No início o personagem fazia crítica de costumes, depois “aderiu” à política durante as cerca de 20 semanas em que foi publicado, segundo Ziraldo, sem que os editores de O Cruzeiro notassem as críticas ao regime militar. Essa militância de Jeremias acabou com adesão do cartunista da revista. Quarenta anos depois, sem os militares no poder, Ziraldo revisita o cotidiano daquele brasileiro sangue bom no cuidadoso álbum “Jeremias, o Bom” que a Melhoramentos coloca no mercado. São reedições de Jeremias com episódios que não saíram à época da ditadura militar. O lançamento da reedição de Jeremias, o Bom faz parte da inauguração do Jeremias, o Bar (no bairro da Bela Vista, São Paulo), uma homenagem do empresário Walter Mancini a Ziraldo, seu amigo. No bar haverá exposição permanente de desenhos originais de Ziraldo e de importantes cartunistas dos últimos 50 anos.
Na apresentação do álbum, Antonio Callado diz que Jeremias retrata o homem comum, de classe média, “espremido entre os bacanas e a ralé”. “Jeremias é um santo de gravata, o que é duríssimo. Tem mulher, tem sua contazinha bancária, protege crianças, leva até a mãe às boates e socorre os amigos estróinas. Tudo isso de colarinho, gravata, calça vincada e sapato engraxado num mundo de cabeludos e meninas de coxas de fora é fogo. Difícil mesmo é fazer o bem com dignidade, sem escândalo, sem se mostrar”.

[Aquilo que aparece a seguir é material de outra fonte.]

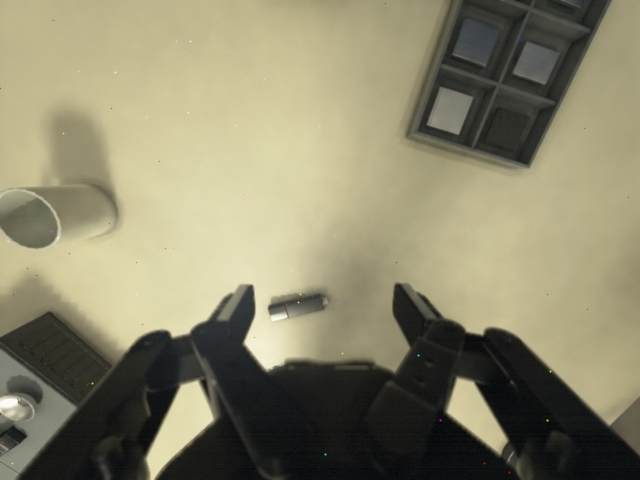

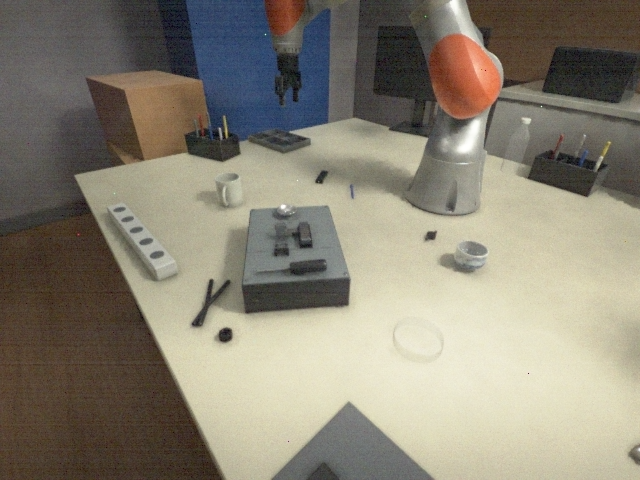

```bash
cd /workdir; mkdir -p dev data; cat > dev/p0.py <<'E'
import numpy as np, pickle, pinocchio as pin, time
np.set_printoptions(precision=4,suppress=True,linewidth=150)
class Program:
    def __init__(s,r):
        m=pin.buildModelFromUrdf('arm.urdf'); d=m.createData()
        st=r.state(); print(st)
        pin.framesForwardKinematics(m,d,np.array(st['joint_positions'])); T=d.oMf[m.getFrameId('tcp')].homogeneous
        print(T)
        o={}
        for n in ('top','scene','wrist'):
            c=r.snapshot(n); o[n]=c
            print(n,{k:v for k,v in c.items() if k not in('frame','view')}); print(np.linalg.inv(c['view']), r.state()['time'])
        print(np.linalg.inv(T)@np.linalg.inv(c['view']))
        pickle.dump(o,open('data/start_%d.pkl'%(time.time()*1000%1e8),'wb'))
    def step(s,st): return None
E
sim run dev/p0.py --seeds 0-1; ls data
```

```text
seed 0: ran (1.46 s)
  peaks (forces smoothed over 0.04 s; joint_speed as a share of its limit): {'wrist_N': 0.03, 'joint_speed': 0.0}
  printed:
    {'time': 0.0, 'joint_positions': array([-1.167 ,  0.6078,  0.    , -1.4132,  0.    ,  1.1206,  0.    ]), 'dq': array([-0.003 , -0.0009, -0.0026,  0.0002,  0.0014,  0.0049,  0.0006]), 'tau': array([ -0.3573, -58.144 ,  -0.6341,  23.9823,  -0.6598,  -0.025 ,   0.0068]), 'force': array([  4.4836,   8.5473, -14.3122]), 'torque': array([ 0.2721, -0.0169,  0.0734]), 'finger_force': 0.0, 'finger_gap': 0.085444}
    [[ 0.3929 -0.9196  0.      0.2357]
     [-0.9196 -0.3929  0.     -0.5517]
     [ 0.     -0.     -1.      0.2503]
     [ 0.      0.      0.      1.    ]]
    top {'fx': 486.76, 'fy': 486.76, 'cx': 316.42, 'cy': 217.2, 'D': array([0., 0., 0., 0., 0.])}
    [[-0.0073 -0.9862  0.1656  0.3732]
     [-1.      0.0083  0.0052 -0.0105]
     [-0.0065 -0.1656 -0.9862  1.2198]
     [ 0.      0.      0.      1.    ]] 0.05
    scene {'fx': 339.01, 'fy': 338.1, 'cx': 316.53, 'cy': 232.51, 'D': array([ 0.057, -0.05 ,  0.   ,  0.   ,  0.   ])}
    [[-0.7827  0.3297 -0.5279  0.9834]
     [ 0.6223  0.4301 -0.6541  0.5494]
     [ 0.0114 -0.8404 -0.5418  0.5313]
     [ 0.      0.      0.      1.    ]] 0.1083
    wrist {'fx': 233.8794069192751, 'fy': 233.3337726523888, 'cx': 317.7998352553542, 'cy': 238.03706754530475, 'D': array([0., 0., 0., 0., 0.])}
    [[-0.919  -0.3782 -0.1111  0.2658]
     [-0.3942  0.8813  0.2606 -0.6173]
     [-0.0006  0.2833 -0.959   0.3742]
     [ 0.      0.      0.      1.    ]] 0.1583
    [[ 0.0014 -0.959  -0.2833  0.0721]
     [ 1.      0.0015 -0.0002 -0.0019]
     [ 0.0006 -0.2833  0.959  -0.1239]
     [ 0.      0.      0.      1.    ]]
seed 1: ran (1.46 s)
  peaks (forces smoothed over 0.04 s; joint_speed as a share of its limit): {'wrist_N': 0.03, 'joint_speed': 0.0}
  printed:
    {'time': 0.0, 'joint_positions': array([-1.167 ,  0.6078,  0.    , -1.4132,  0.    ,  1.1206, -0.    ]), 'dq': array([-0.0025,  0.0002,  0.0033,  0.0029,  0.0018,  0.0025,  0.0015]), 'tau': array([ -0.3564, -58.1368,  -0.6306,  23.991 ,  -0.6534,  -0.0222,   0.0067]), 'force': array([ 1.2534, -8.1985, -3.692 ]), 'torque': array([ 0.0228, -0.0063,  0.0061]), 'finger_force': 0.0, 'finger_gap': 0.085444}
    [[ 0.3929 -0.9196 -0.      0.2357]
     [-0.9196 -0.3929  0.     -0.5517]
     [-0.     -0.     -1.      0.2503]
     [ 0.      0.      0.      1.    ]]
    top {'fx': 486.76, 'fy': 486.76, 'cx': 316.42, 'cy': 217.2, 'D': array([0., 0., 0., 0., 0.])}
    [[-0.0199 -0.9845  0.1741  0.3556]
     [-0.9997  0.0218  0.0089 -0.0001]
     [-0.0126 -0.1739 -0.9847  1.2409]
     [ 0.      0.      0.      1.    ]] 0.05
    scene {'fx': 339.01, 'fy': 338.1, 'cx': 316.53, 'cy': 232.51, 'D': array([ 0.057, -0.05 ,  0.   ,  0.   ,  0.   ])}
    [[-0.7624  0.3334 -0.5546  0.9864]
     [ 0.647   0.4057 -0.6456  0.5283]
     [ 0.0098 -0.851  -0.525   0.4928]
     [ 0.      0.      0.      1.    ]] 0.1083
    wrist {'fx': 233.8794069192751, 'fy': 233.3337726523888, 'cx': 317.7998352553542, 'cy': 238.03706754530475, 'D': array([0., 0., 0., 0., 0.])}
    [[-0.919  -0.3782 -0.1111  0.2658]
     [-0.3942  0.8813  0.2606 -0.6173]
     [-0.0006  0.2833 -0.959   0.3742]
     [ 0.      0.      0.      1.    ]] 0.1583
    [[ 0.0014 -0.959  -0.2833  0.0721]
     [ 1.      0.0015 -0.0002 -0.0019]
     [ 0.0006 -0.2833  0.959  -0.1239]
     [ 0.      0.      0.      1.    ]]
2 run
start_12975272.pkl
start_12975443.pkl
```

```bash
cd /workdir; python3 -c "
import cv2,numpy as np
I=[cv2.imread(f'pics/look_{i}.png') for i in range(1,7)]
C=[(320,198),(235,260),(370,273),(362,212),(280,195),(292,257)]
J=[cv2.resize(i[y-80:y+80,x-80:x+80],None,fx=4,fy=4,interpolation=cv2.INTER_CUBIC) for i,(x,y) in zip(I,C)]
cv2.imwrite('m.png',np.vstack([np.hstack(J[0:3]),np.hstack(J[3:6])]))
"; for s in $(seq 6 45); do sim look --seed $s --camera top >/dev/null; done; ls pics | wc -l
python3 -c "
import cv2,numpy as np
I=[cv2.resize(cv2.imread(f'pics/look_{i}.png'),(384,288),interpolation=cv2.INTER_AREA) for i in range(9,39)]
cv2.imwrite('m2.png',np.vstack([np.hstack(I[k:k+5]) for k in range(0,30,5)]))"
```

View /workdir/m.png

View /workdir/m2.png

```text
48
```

Espécie de Dom Quixote, como compara Ziraldo em texto da nova edição do álbum (publicado antes pela Expressão e Cultura), Jeremias era flamenguista roxo, aceitava ficar de fora de uma pelada, mesmo sendo o dono da bola, e, dizem, era tão bom, tão bom, que nem causou dor a sua mãe ao nascer. Era o lado comportamental, de crítica de costumes. Na curta fase política, Jeremias aparece num festival de música, aplaudindo um cantor parecido com Geraldo Vandré, autor de “Pra Não Dizer que Não Falei de Flores”, e ainda participa de passeata estudantil ou ajudando agricultores nordestinos a assistirem a uma missa clandestina do ex-arcebispo Pernambucano Dom Hélder Câmara, o “bispo vermelho”, como era conhecido.
A história de Jeremias é tão intensa quanto curta: a figura que marcou época a partir de1965, morreu em 1969. Uma figura de terno escuro e sempre impecável, sapato engraxado e brilhante. Sua elegância se traduz no comportamento: Jeremias é sempre polido com todos, cuidadoso ao extremo. Ele é aquele cara que sempre vai para o gol, para evitar discussões. Ou mesmo de tanto comprar dropes de crianças nas ruas - Jeremias seria incapaz de fechar o vidro ou ignorar um apelo de um menino pobre -, acabou tornando-se diabético. Chega ao cúmulo de ter sua residência assaltada e sua reação inesperada é fazer o miserável do ladrão jantar. Um alerta ou uma cutucada sobre questões tão comuns no cotidiano brasileiro
O personagem de Ziraldo é o símbolo de uma brasilidade esquecida, simboliza o bem, a gentileza e a cortesia esquecidos nas delegacias, nos porões de tortura e nos ambientes profissionais. Um clássico do humor gráfico. Passando da crônica de costumes aos temas políticos, ele vive muitas situações, sempre mostrando porque é conhecido como o Bom. Não "o bom" de espertalhão, aproveitador, mas o bom solidário, prestativo, amigo, enfrentando tudo com uma abnegação silenciosa e rendendo-se mudo à sina de ajudar parentes, colegas de trabalho e desconhecidos. “O Jeremias é tão bom que pode ajudar as novas gerações a ir descobrindo o Brasil", afirmou seu criador.